Guaranteed Availability of Issue Exceptions

This bulletin is directed to all insurers writing accident and sickness insurance policies, as defined by IC 27-8-28-9, in the nongrandfathered individual and small group market; health maintenance organizations, as defined by IC 27-13-1-19; risk retention groups, as defined by IC 27-7-10-11; reciprocals, as provided by IC 27-6-6-1; rating organizations, associations, and all other entities issuing accident and health products subject to the Patient Protection and Affordable Care Act, Pub. L. 111-148, as amended by Health Care and Education Reconciliation Act of 2010, Pub. L. 111-152 (ACA).

Pursuant to 45 CFR 147.104(a), a health insurance issuer (hereinafter, "health insurer") must issue coverage in a individual or group market to any individual or employer who applies for coverage. Health insurers may limit coverage to service areas for the network plan. There are two exceptions where health insurers may deny coverage. Under 45 CFR 147.104(c)(1)(ii), a health insurer may deny coverage if it demonstrates to the Department that it lacks adequate network capacity (the "Network Exception"); and under 45 CFR 147.104(d)(1), a health insurer may deny coverage if it demonstrates to the Department that it lacks adequate financial capacity (the "Financial Exception"). The purpose of this bulletin is to inform health insurers how to seek a Network Exception or Financial Exception.

Network Exception

The Network Exception allows health insurers that offer health insurance coverage through a network plan to deny coverage within a particular service area. The health insurer must demonstrate to the Department that it: (1) does not have the capacity to provide services adequately to any additional employers or individuals because of existing coverage obligations; and (2) is limiting service areas uniformly without "regard to the claims experience of those individuals, employers and their employees (and their dependents) or any health status-related factor relating to such individuals, employees, and dependents."

Once a health insurer qualifies for a Network Exception, it may then deny coverage to an employer or individual. Denying coverage restricts a health insurer from offering any coverage in the service area for at least 180 days. However, a health insurer that has received a Network Exception is not prevented from renewing coverage already in force and is not relieved of any responsibility to renew that coverage.

A health insurer requesting a Network Exception must properly submit a Request for Network Capacity Exception (Network Exception Request) and provide:

• Detailed reasons for seeking the exception, including the specific reasons why the health insurer will not have the capacity to deliver services adequately to enrollees of any additional groups or any additional individuals because of its obligations to existing group contract holders and enrollees;
• Documentation or other evidence to support the reasons for why the network capacity is inadequate;
• An attestation by an officer that all information is correct and that the health insurer is applying the denials uniformly to all individuals without regard to the claims experience of those individuals, or any health status-related factor relating to such individuals; and
• An attestation by an officer of lack of capacity.

The Network Exception Request and all accompanying documentation must be submitted to compliance@idoi.in.gov at least 60 days prior to the date the health insurer intends to begin denying coverage.

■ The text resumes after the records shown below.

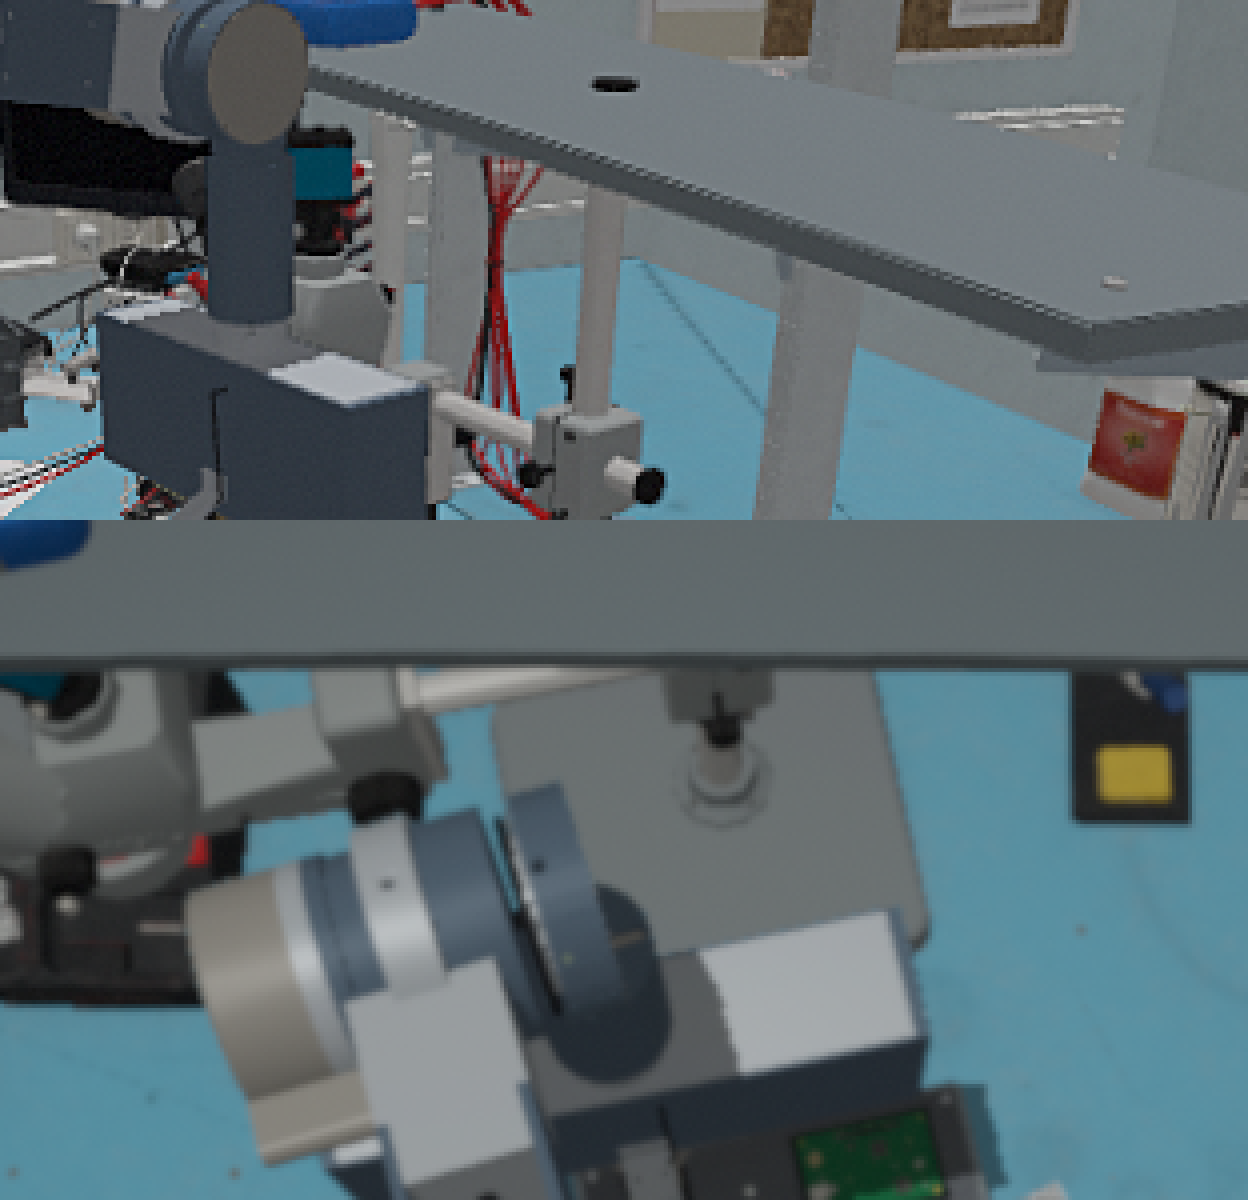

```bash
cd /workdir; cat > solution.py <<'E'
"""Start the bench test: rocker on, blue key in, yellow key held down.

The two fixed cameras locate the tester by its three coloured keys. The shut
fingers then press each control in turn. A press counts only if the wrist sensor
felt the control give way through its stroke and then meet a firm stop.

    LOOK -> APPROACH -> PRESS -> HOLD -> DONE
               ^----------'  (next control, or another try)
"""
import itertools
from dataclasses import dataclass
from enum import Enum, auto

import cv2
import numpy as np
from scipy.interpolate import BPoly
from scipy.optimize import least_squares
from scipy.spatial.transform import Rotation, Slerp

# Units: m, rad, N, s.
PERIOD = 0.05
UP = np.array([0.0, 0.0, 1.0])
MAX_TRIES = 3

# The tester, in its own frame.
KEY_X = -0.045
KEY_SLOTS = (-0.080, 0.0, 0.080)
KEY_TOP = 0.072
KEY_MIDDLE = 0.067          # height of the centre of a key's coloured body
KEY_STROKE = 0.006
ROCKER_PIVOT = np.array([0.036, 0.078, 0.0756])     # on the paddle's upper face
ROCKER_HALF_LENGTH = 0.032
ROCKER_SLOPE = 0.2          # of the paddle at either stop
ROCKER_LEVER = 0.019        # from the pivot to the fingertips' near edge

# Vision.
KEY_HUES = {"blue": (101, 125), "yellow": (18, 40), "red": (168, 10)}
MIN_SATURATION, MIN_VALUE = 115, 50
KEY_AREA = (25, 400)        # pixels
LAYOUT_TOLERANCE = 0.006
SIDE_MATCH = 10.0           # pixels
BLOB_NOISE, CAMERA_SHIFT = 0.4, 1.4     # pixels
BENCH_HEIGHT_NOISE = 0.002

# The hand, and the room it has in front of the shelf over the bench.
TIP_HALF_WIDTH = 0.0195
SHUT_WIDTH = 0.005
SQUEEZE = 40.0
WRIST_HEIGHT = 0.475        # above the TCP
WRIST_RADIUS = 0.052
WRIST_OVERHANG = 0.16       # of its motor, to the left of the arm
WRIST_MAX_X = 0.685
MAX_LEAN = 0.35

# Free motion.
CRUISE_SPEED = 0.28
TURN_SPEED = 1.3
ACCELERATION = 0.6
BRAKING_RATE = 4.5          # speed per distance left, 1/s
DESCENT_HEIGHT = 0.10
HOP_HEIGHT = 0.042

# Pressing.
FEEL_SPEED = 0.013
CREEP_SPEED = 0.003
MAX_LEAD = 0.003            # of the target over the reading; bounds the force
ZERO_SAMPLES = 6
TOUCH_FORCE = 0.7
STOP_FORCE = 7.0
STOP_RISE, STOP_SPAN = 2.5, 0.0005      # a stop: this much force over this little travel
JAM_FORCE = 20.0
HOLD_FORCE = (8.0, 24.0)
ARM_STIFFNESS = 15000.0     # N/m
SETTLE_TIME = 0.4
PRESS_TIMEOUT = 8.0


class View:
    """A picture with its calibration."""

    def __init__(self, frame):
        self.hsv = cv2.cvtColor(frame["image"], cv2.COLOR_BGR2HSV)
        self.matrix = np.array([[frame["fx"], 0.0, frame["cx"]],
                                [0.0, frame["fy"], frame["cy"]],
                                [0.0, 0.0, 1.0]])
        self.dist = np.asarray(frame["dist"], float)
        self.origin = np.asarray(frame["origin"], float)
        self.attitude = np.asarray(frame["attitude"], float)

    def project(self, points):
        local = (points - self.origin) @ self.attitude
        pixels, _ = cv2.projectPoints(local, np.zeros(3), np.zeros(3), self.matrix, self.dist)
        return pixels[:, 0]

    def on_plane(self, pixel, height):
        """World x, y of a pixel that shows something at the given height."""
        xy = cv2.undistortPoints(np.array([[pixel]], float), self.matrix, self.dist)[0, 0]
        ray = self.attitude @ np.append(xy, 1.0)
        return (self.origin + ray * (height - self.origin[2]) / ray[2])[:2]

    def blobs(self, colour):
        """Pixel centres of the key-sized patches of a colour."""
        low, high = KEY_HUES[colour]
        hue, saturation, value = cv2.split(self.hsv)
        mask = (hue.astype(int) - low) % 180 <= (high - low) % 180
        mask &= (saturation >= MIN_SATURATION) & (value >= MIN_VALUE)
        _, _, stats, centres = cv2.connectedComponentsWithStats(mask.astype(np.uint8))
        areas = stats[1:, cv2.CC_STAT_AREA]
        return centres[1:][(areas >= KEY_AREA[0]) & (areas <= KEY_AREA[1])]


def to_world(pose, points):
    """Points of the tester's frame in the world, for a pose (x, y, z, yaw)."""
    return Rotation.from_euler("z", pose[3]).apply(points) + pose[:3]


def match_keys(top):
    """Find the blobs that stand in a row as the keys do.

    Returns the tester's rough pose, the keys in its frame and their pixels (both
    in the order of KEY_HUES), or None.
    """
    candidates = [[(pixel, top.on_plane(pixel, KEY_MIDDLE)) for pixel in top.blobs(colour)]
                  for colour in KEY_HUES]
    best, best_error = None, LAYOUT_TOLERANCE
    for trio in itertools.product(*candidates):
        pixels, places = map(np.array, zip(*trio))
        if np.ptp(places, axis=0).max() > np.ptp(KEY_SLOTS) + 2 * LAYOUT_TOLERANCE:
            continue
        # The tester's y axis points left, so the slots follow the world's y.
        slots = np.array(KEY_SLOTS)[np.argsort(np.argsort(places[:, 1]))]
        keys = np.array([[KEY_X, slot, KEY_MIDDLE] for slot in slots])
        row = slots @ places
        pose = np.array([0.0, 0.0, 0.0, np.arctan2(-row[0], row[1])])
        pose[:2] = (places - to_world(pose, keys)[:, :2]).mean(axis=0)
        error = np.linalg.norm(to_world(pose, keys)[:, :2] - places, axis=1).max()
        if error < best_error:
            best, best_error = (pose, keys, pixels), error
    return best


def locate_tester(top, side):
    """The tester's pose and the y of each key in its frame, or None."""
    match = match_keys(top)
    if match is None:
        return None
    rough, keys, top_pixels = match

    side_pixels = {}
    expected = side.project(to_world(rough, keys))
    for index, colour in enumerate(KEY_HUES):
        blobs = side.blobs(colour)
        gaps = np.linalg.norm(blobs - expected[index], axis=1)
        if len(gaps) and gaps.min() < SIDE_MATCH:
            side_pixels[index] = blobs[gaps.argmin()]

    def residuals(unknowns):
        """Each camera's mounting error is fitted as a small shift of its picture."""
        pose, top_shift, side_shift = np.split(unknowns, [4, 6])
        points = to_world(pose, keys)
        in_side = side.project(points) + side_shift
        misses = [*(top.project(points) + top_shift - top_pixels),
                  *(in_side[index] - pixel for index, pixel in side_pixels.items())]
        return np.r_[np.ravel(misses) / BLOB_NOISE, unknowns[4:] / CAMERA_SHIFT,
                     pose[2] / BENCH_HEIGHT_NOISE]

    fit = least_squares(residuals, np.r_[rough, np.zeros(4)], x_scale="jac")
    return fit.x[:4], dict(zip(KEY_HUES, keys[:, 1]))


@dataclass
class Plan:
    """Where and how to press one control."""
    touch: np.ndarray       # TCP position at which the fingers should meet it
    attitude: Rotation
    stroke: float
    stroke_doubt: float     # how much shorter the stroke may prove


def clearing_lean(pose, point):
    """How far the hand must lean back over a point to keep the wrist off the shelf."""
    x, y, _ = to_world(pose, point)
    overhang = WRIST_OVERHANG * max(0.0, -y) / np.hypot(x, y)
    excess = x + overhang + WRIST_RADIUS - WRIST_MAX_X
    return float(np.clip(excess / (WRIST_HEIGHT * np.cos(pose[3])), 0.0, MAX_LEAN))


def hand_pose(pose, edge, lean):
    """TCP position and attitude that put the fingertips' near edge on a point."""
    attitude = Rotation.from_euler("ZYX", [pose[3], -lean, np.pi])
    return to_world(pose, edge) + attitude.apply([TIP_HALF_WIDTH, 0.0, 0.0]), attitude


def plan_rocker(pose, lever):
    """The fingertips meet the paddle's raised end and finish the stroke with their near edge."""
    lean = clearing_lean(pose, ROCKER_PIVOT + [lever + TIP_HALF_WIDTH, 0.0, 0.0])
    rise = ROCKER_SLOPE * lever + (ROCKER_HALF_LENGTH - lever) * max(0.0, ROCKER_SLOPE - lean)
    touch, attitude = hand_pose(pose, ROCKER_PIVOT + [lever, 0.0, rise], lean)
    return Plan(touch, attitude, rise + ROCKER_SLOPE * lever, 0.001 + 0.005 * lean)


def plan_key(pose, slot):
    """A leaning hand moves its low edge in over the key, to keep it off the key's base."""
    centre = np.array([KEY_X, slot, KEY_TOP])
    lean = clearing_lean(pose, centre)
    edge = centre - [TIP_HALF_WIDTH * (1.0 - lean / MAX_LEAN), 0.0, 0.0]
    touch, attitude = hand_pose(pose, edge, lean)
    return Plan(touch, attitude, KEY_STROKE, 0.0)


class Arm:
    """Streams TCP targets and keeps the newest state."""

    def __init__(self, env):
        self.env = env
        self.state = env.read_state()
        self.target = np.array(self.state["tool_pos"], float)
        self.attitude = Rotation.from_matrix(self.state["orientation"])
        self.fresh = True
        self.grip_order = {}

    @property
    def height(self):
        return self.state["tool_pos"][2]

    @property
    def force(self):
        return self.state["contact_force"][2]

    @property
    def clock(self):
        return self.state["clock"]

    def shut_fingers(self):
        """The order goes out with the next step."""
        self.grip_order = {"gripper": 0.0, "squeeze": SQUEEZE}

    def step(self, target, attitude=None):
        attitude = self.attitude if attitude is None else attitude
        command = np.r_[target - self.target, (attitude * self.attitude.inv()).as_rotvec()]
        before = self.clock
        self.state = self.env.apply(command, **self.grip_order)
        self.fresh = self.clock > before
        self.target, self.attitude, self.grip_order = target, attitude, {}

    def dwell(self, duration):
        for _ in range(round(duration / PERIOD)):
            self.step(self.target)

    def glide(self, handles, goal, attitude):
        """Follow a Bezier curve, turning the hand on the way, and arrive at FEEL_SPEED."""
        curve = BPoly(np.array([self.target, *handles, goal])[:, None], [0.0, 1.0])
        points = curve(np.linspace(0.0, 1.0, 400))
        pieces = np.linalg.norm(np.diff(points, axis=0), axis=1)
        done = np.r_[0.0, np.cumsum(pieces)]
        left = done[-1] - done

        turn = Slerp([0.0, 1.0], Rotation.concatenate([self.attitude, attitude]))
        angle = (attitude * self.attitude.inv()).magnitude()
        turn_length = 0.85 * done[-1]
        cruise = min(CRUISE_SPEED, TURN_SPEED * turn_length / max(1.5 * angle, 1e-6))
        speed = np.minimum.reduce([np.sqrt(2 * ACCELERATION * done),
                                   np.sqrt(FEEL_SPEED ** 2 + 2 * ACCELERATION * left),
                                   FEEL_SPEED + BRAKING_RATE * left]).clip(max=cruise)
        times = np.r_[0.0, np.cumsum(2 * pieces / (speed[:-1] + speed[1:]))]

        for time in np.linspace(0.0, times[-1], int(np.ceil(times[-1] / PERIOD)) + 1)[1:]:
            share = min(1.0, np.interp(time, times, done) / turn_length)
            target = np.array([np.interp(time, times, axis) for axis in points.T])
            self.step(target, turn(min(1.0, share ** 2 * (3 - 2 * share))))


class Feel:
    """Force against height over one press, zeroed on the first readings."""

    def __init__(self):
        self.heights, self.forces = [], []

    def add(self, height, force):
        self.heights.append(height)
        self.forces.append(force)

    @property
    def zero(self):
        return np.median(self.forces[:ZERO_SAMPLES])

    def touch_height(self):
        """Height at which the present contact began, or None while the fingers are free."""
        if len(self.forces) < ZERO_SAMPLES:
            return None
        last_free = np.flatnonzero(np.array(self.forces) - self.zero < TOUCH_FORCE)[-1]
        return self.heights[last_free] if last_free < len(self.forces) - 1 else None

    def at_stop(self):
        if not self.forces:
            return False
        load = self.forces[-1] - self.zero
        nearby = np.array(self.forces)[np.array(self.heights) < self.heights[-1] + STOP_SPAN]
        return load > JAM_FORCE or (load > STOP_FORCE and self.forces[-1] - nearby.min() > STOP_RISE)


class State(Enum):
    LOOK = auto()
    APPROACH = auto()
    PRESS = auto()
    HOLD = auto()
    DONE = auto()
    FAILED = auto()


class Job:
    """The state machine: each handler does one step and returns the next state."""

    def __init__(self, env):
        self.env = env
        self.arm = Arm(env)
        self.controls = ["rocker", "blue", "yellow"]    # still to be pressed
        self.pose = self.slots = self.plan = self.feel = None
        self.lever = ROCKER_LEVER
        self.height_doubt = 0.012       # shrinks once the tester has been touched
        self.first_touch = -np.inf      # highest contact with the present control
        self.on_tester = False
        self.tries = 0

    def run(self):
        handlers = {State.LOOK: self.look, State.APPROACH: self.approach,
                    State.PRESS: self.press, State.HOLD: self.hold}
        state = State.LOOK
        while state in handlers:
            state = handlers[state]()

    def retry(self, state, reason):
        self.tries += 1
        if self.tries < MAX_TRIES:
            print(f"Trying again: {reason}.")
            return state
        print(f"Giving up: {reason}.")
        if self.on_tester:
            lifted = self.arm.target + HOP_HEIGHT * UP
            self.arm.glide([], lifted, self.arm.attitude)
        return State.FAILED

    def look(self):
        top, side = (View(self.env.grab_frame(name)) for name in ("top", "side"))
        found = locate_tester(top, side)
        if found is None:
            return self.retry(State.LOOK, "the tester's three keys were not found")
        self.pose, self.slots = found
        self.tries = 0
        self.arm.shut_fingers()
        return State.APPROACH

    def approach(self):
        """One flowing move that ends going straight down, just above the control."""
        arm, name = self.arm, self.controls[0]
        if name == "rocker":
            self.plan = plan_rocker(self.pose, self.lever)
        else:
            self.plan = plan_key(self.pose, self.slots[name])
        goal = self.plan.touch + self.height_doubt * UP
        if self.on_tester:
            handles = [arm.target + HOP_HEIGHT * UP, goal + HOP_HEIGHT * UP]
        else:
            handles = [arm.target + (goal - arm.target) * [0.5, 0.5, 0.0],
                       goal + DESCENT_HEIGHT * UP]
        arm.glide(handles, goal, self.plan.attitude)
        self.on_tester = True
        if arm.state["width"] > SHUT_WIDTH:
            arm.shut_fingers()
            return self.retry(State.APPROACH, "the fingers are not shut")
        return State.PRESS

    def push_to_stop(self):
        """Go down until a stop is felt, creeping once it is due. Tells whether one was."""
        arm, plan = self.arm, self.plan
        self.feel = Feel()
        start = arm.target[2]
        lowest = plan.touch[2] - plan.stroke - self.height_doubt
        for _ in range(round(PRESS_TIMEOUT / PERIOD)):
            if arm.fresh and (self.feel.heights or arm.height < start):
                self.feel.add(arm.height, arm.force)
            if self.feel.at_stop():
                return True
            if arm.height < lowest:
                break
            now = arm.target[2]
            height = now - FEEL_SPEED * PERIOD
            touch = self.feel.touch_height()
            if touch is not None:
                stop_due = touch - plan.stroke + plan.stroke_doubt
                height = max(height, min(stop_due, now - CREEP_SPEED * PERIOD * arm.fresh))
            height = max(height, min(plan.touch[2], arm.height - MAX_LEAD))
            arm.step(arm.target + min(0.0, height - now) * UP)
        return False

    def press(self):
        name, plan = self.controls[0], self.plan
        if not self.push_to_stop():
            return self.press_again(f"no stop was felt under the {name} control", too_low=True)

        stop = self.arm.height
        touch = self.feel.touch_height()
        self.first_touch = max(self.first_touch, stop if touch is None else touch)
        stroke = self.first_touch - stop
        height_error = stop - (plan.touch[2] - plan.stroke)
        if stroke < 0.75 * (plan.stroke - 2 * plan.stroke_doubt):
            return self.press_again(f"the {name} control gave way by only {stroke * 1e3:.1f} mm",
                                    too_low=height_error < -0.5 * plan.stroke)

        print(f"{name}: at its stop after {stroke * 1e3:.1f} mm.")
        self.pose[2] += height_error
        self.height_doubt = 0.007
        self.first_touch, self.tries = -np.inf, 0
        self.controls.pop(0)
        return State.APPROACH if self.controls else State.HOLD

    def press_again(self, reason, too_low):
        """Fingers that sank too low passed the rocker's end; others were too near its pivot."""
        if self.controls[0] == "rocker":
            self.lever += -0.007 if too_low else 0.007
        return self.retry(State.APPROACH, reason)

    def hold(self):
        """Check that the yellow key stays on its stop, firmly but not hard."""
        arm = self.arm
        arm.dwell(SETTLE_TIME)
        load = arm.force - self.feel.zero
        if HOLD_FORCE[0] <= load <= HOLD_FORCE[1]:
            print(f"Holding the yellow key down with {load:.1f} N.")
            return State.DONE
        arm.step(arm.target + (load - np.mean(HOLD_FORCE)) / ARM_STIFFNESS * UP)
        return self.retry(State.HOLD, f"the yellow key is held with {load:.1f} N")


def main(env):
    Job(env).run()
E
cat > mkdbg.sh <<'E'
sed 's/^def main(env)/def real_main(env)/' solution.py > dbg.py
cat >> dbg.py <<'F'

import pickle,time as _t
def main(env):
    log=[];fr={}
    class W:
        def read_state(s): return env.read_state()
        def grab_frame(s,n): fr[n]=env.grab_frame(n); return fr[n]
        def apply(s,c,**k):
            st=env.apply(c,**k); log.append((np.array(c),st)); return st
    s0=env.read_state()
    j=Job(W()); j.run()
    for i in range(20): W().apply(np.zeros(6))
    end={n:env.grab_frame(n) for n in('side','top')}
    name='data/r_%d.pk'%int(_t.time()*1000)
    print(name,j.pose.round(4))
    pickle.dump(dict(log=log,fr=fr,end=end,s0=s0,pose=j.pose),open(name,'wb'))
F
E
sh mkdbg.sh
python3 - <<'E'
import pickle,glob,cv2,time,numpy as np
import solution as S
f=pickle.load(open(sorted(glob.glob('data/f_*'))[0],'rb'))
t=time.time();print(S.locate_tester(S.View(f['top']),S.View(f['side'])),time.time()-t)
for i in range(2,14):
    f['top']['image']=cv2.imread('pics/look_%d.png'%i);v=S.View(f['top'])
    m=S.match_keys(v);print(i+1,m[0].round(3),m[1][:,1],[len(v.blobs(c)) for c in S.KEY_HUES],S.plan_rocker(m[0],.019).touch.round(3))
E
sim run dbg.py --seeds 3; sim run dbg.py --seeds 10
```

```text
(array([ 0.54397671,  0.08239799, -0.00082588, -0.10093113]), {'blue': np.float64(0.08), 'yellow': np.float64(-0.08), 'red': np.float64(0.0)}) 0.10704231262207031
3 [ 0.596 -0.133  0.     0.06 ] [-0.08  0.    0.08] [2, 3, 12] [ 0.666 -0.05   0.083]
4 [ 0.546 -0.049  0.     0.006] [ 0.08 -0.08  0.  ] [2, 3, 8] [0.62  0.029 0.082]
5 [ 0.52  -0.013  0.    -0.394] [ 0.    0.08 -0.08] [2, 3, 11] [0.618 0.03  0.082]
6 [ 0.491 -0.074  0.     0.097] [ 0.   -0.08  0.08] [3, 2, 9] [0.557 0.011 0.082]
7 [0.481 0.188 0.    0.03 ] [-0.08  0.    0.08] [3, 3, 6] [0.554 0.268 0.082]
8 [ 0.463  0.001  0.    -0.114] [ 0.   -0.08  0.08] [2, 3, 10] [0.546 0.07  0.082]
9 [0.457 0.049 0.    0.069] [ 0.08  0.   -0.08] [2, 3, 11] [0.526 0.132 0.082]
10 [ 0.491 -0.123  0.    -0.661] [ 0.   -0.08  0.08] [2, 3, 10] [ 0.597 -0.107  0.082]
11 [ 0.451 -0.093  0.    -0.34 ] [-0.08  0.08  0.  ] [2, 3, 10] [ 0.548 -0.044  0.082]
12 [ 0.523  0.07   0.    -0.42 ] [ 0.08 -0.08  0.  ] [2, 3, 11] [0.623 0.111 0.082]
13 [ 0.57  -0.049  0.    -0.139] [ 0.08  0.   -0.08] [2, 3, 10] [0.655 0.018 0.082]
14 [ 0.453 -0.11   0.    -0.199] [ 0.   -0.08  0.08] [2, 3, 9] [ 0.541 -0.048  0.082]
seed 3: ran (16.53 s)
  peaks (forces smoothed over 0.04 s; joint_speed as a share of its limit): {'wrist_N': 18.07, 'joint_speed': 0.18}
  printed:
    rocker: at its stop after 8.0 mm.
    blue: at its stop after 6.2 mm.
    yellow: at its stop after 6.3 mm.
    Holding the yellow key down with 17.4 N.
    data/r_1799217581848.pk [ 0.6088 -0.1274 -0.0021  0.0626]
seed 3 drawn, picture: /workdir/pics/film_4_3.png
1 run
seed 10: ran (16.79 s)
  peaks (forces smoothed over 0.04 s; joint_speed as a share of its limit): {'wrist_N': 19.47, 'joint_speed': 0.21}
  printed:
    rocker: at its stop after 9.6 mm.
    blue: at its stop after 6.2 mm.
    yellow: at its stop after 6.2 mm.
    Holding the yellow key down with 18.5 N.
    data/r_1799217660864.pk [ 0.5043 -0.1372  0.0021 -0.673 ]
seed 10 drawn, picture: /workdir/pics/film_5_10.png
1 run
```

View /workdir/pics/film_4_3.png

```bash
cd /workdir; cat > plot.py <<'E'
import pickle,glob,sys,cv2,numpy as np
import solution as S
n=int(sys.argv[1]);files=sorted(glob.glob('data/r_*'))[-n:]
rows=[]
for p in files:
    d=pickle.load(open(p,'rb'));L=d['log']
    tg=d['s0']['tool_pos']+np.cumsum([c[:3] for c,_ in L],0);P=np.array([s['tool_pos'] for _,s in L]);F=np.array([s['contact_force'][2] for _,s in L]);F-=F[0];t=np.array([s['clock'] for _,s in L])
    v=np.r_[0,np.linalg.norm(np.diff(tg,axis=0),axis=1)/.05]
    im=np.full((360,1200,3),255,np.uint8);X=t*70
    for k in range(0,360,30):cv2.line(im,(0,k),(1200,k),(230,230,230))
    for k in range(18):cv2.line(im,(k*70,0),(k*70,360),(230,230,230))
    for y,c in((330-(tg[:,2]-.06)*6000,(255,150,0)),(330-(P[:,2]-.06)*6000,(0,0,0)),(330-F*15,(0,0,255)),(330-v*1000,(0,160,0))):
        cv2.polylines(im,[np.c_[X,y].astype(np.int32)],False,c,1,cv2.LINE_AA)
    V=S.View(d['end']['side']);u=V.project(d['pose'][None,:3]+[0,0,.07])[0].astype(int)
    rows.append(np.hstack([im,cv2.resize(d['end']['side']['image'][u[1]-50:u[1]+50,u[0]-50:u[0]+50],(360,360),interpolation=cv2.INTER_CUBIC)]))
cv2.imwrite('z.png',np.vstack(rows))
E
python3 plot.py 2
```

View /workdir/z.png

If sixty days notice is not feasible, the insurer should specifically state why in its Network Exception Request.

Financial Exception

The Financial Exception allows a health insurer to deny coverage within the state due to the insurer's financial hardship. The health insurer must demonstrate to the Department that it: (1) does not have the financial reserves necessary to offer additional coverage; and (2) is limiting service areas uniformly without "regard to the claims experience of those individuals, employers and their employees (and their dependents) or any health status-related factor relating to such individuals, employees, and dependents."

Once a health insurer qualifies for a Financial Exception, it may then deny coverage to an employer or individual. Denying coverage restricts a health insurer from offering any coverage in the service area until it can demonstrate it has sufficient financial reserves to underwrite additional coverage or a period of 180 days, whichever is longer. However, a health insurer that has received a Financial Exception is not prevented from renewing coverage already in force and is not relieved of any responsibility to renew that coverage.

A health insurer requesting a Financial Exception must properly submit a Request for Financial Exception (Financial Exception Request) and provide:

• Detailed reasons for seeking the exception, including the specific reasons why the health insurer "does not have the financial reserves necessary to offer additional coverage";
• Documentation or other evidence to support the reasons for why the financial capacity is inadequate;
• An attestation by the Chief Financial Officer that all information is correct and that the health insurer is applying the denials uniformly to all individuals without regard to the claims experience of those individuals, or any health status-related factor relating to such individuals; and
• An actuarial certification of lack of financial capacity.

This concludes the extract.